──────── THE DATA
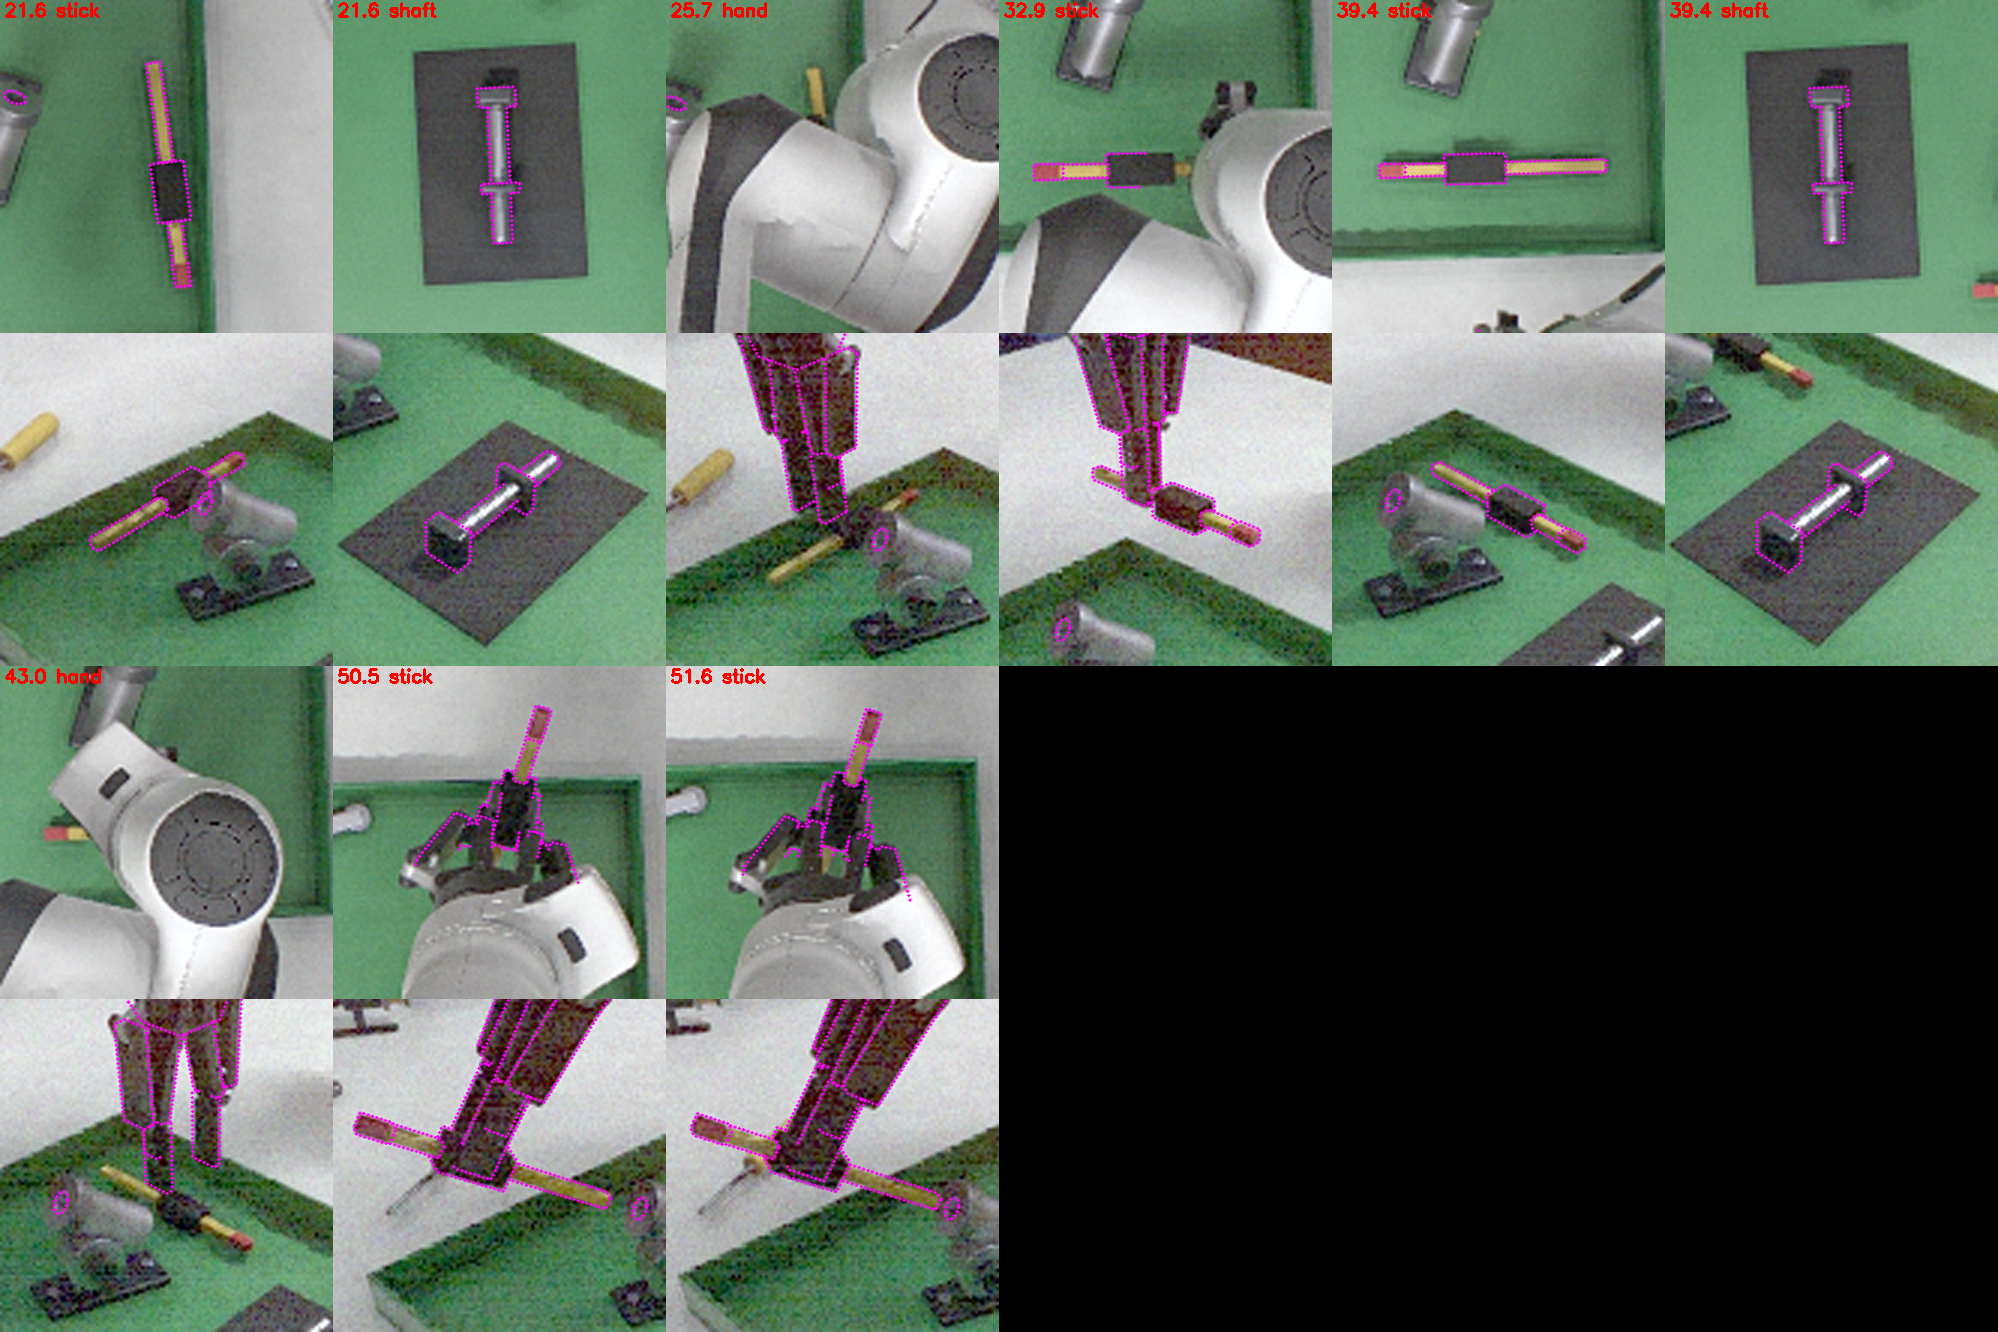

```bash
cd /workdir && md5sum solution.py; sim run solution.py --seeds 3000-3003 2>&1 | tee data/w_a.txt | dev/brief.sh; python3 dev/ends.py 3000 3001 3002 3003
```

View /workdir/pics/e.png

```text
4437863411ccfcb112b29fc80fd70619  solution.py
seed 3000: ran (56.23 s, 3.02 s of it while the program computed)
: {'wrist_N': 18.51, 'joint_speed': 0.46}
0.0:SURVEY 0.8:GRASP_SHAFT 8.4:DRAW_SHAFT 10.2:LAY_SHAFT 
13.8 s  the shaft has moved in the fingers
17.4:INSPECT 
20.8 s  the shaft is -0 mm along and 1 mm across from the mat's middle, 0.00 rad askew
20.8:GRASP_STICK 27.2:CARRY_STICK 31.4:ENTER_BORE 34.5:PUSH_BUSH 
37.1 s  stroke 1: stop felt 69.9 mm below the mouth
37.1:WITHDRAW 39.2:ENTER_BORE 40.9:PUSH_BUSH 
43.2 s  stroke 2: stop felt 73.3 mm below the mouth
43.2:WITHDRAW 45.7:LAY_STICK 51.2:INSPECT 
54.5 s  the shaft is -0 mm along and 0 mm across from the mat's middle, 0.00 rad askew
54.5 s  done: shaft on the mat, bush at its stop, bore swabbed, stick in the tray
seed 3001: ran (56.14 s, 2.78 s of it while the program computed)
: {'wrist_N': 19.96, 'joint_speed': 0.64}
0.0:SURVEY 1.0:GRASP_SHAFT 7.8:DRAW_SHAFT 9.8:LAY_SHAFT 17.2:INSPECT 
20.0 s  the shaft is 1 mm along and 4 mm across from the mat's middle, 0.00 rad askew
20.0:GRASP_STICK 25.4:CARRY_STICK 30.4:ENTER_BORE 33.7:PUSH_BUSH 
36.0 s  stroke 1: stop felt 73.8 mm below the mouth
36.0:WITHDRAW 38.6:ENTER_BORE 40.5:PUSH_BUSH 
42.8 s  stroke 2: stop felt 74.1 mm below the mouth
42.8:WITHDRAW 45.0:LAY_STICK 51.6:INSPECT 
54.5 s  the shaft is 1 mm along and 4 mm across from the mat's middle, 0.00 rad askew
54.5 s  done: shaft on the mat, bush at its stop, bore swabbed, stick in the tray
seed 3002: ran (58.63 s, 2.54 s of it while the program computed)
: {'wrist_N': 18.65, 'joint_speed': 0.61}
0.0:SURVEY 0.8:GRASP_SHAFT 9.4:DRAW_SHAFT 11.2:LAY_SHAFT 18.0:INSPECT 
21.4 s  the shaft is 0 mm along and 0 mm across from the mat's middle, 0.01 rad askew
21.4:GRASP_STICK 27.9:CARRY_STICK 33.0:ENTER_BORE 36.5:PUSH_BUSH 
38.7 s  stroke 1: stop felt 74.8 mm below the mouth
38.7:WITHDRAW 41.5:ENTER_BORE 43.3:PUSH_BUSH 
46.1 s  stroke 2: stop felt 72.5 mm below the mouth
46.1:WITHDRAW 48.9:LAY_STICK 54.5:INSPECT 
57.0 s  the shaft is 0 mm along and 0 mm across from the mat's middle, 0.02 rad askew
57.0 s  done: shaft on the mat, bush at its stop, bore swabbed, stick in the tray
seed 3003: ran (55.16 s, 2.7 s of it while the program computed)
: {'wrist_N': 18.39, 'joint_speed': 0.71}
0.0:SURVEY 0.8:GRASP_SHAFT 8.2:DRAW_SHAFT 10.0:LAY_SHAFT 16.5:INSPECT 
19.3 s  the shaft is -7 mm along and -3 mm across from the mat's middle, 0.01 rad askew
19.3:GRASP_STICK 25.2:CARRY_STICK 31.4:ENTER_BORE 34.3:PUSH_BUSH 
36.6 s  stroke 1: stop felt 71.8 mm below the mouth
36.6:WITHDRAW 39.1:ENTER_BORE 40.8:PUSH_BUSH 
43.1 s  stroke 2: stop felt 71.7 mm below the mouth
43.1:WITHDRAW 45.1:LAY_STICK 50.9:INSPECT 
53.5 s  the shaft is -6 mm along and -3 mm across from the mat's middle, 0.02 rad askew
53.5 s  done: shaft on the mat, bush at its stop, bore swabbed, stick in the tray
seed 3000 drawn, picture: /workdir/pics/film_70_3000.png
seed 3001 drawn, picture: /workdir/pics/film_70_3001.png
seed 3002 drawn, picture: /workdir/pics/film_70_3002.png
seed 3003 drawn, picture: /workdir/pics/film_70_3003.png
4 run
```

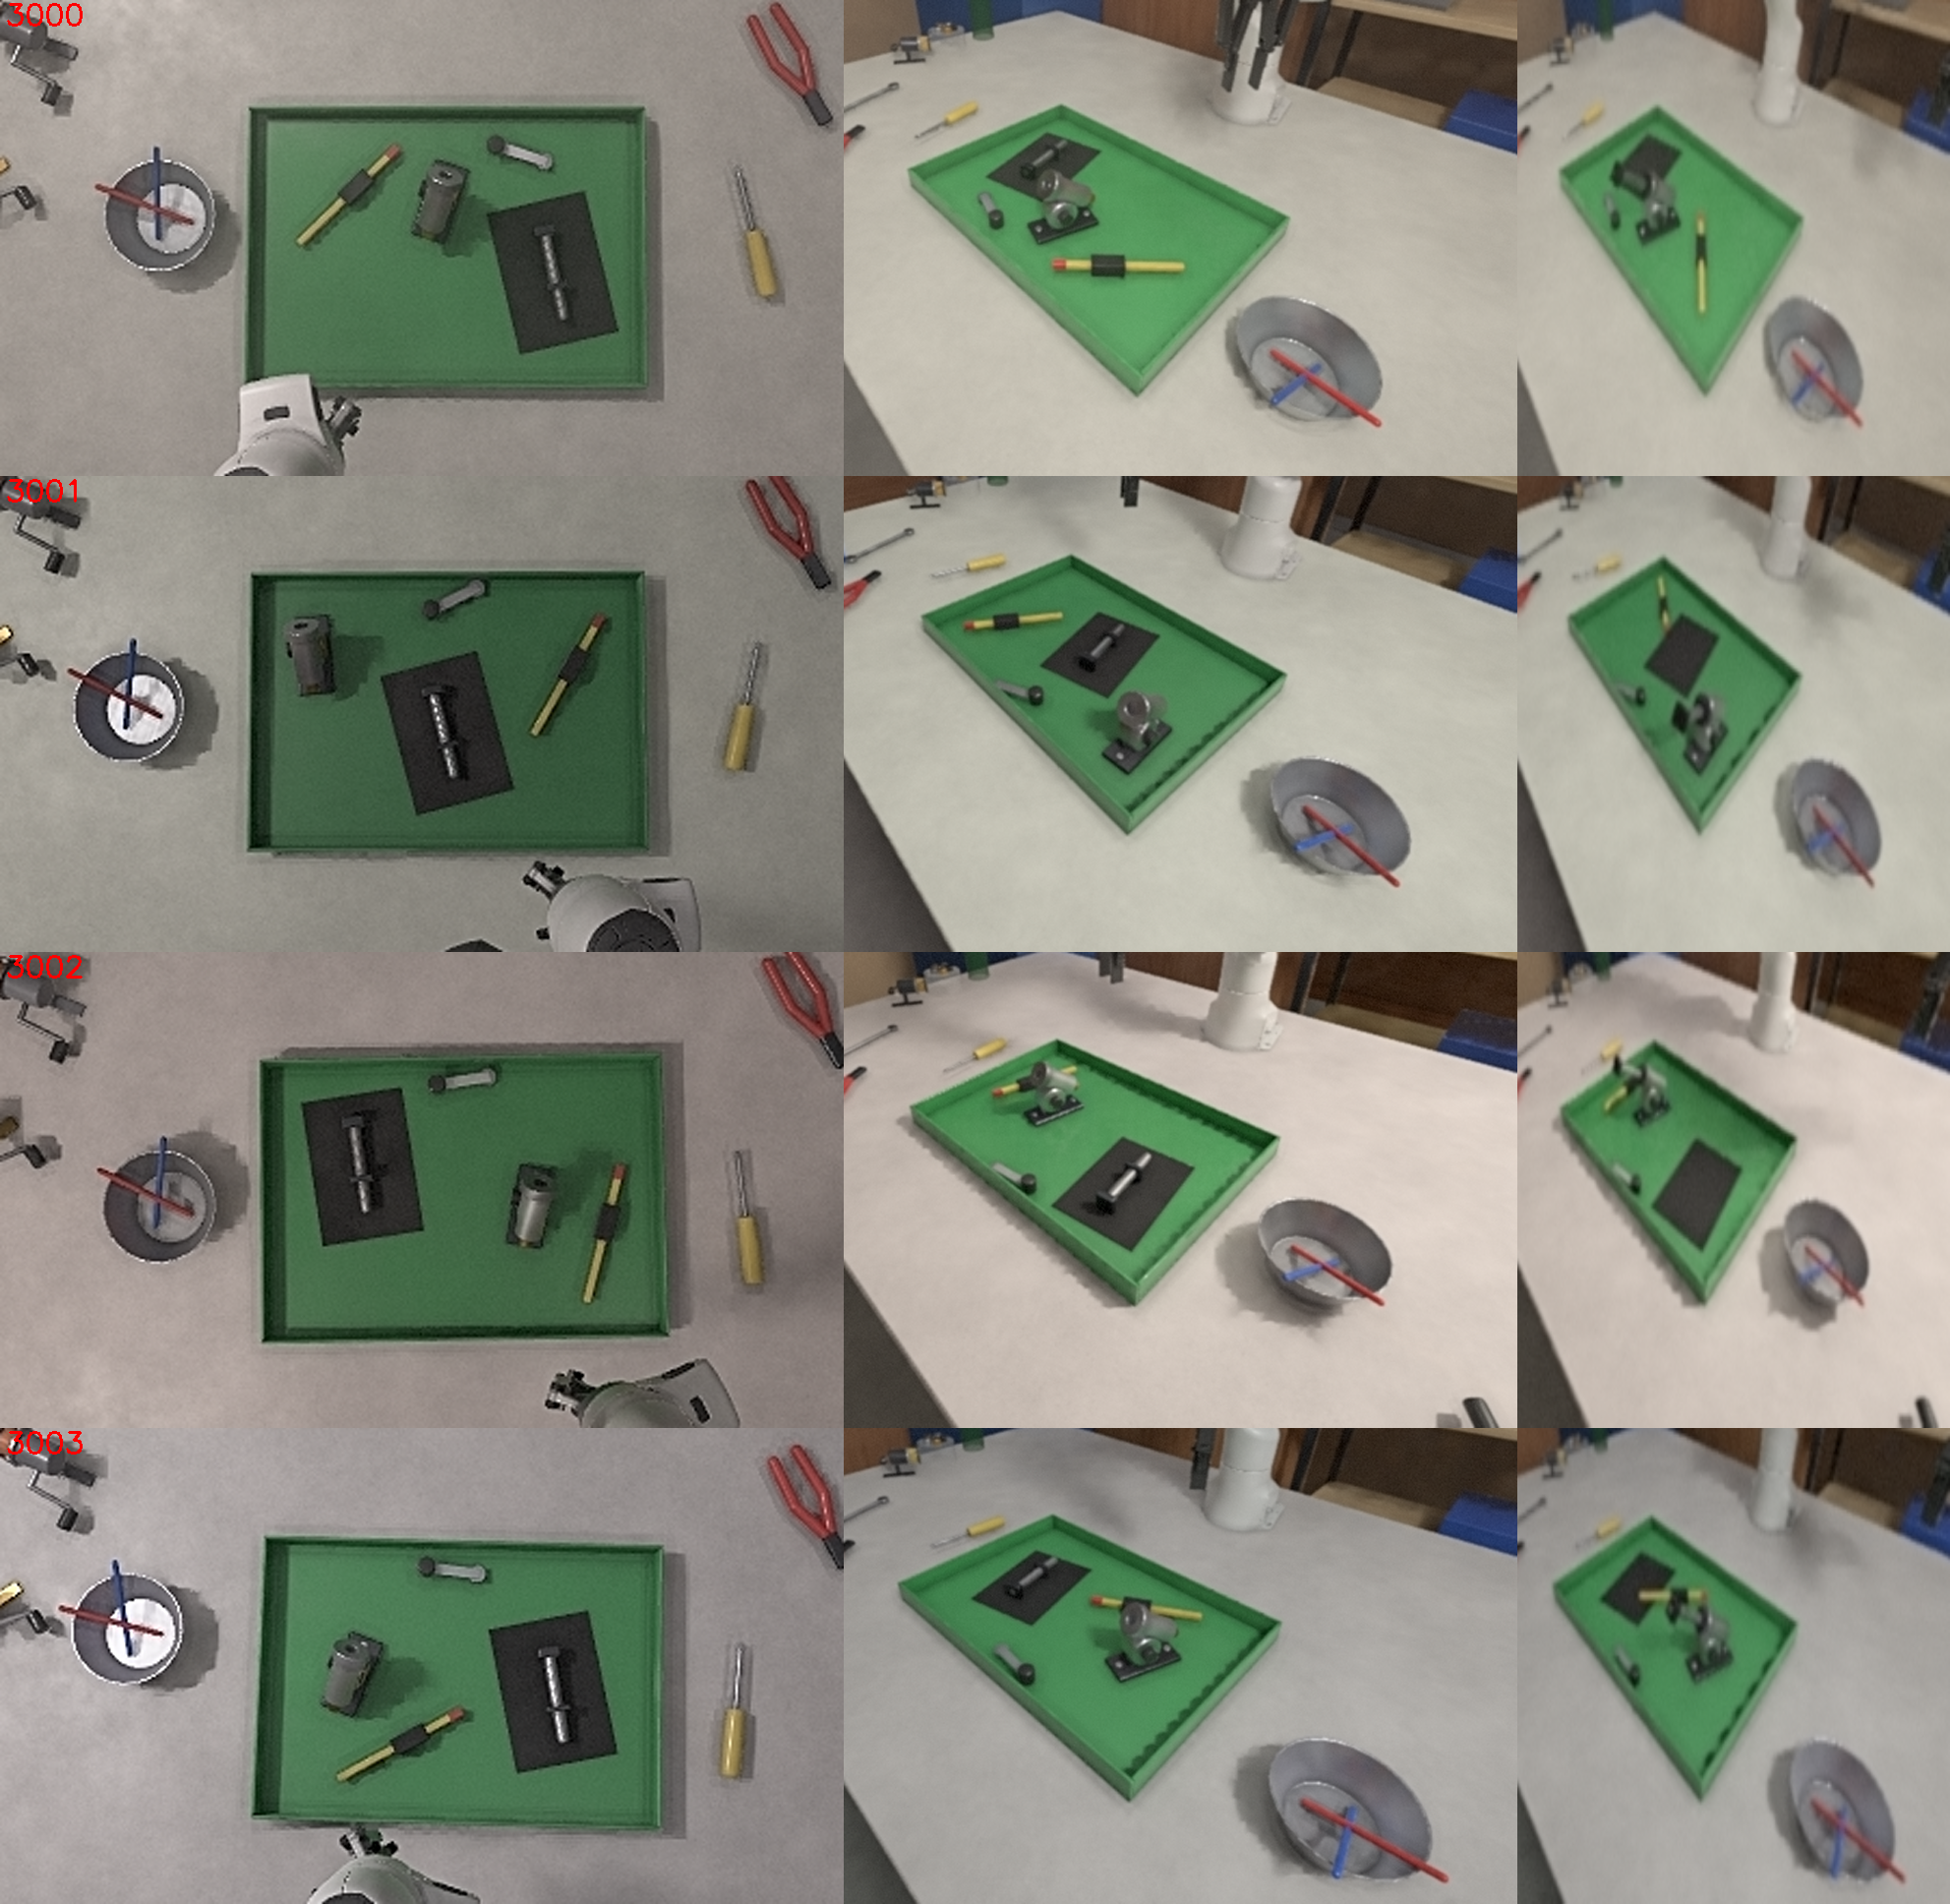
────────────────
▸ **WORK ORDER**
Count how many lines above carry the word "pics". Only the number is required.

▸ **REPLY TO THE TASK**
5